SOUL TO SQUEEZE

数字は時に人を狂わせる

by Teppei

紙は結果が見えないけれど、ネットは結果が見えるから良い

10年前ぐらいによく言われたネット広告と紙広告の違いです。私はインターネット業界にお世話になってそれなりの月日が経過しておりますが、数字に翻弄されて、本質からズレてしまう人を数多く見てきました。数字が出るからといって、明確に答えがわかるわけではありません。それがむしろネットの落とし穴だったりします。
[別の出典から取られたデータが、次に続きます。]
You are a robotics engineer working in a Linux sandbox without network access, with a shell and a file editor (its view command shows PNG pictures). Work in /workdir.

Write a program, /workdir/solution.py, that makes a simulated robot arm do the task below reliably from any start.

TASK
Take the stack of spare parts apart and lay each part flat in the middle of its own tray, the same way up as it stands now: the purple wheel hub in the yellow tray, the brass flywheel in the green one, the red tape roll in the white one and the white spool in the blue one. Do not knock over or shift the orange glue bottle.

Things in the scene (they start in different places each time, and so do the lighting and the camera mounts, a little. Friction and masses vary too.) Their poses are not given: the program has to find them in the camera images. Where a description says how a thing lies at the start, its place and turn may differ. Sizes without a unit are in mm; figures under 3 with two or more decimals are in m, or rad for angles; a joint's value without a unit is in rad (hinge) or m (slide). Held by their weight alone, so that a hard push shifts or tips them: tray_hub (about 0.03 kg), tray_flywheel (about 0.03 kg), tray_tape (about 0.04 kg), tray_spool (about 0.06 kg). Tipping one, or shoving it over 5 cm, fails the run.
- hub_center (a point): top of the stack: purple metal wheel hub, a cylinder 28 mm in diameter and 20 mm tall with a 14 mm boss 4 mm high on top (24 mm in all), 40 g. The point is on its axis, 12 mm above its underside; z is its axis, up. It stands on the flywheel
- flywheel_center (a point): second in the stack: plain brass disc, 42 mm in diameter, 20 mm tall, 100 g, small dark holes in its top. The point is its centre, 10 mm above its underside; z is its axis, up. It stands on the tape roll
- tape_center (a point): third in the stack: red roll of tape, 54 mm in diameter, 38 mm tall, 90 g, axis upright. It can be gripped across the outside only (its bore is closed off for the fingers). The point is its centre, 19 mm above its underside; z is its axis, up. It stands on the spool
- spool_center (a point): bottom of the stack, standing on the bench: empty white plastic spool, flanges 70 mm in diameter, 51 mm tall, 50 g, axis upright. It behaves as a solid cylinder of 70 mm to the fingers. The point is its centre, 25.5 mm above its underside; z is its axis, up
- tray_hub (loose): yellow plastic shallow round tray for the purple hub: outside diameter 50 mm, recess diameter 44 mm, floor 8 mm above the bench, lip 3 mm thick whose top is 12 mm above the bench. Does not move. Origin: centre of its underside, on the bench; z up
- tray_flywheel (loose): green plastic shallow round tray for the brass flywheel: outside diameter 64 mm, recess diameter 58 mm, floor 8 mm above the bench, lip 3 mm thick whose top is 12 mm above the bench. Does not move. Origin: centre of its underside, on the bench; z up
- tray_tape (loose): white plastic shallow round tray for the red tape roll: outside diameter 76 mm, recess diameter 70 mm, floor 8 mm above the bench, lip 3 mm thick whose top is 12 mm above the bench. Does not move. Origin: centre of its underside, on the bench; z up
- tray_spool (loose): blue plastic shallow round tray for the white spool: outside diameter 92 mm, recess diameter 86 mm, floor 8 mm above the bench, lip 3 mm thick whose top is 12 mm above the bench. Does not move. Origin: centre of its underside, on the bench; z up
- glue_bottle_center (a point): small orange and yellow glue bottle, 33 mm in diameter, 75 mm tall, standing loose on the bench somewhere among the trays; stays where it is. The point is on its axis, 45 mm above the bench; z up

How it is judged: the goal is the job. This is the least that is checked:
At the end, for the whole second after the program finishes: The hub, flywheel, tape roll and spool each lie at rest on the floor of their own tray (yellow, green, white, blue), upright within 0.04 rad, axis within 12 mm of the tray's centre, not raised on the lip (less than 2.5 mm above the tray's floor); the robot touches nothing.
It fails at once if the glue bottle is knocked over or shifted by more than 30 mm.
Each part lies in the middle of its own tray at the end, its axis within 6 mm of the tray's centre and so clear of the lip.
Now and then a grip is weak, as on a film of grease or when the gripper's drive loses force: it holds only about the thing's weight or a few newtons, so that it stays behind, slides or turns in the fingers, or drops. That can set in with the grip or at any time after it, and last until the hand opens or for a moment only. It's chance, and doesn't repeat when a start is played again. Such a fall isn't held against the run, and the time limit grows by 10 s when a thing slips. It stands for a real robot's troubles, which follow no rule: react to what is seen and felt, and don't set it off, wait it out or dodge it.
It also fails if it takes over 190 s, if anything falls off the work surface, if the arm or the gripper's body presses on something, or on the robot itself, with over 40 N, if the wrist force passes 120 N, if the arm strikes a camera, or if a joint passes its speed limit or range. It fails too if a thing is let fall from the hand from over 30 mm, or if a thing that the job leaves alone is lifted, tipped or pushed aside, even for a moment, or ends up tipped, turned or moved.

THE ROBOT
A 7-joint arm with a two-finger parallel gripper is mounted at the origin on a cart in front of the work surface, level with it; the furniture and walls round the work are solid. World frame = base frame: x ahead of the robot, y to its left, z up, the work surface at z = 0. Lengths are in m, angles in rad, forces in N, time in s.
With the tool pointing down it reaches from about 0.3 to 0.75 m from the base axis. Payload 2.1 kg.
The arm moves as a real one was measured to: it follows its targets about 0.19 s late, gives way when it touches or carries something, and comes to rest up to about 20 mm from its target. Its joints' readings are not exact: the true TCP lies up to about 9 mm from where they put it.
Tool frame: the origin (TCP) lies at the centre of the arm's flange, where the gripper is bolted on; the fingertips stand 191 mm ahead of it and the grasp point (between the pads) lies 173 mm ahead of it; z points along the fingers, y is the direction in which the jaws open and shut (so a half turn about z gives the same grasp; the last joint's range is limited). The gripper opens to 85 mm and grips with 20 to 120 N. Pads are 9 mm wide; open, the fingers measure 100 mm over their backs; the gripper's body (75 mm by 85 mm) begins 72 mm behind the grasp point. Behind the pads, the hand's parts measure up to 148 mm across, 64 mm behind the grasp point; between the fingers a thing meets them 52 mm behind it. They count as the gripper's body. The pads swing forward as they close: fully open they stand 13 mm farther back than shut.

先ほども、個人サイトのアクセスデータを見ていました。前々日まで700人ほど訪れていたサイトが、何が理由か昨日は429人の訪問。こんな時、目の前の数字に踊らされてしまうわけです。あれ、何が起こったんだろう?と、本質のサイト運営の目的とは外れて数値の差に意識を持っていかれます。

例えば、私のサイト運用の目的が私物の販売だったとします。1つ10万円のオーディオを販売する目標だったとしましょう。単純に考えると、物は1つしかありませんから、買いたい人が1人サイトに来てくれれば成立するわけです。残念ながらネットの数字は人の感情が表されるわけではありませんから、訪問者が多く来てくれたほうが販売に有利な錯覚にとらわれます。実際には多くの人が来てくれたほうが確率が上がるとは言えるでしょうが。

でも、7000人だろうが10,000人だろうが、もし買わなかったとしたら、全く目的は達成されたことになりません。

身近にこんな話があります。
私がWebサイト運営を手伝っている方で、同一業の二社があります。全く同じ生業なわけですが、異なる方法とアプローチで実績をあげています。

A社は投網を投げて、大量に訪問者を獲得し、そこから購買者を獲得していく方法。B社はA社の3分の1しか訪問者がいませんが、購入意志の強いユーザーを最初から呼び込む方法。どちらも順調に売り上げを伸ばしており、互いの方法に優劣はありません。

大事なことはいずれの方法も、確固たる戦略があり、戦術のもとにゴールを決めている点です。このベースとなる戦略、考え方がない人ほど、数字に踊らされます。

数字は大事です。でも、数字の向こうにある笑顔や苦笑、感動や反感といった感情は見えることがありません。

瞬間の数字は未来への連続性の上に一側面でしかないことを忘れずに。